Bosch y sus compañeros guardaron silencio durante un buen rato. El escenario que había descrito Garwood no acababa de convencer a Bosch, pero no conocía aún suficientes pormenores sobre el crimen para cuestionar el informe del capitán.

– ¿El robo parecía auténtico? -preguntó por fin Bosch.

– A mí me lo pareció. Sé que la gente del sur no querrá darse por enterada, pero es la realidad.

Rider y Edgar permanecían callados como estatuas.

– ¿Y la mujer? -preguntó Bosch-. ¿El asesino le robó algo?
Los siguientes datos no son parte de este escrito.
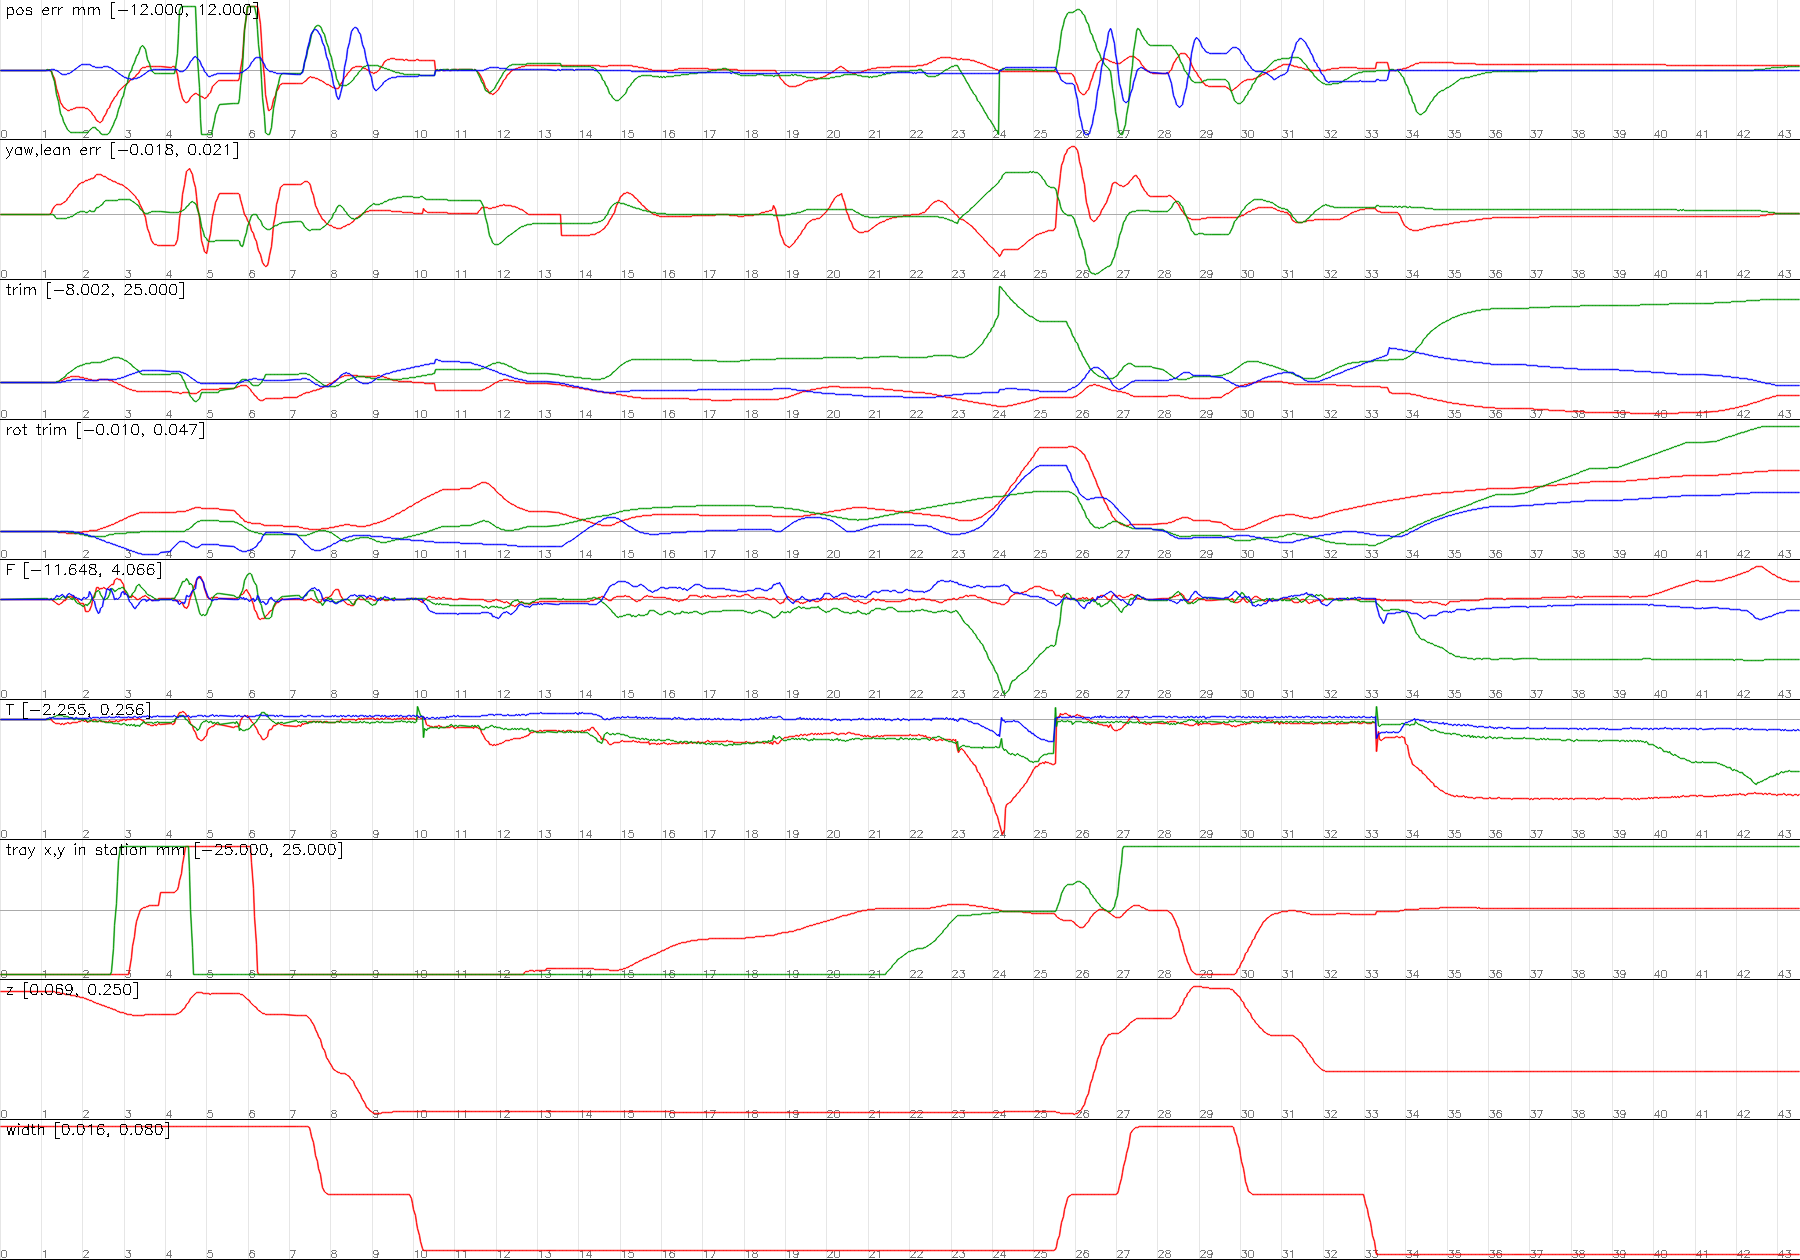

– Parece que no. Yo creo que el asesino no pretendía subir al funicular. En cualquier caso, el blanco era el abogado vestido con un traje de mil dólares.

– ¿Peete oyó algún disparo o algún grito?

– Dice que no. Me contó que el generador de electricidad está instalado bajo tierra, justamente aquí, y que como emite todo el día un ruido parecido al de un ascensor, él se pone tapones en los oídos. No oyó nada.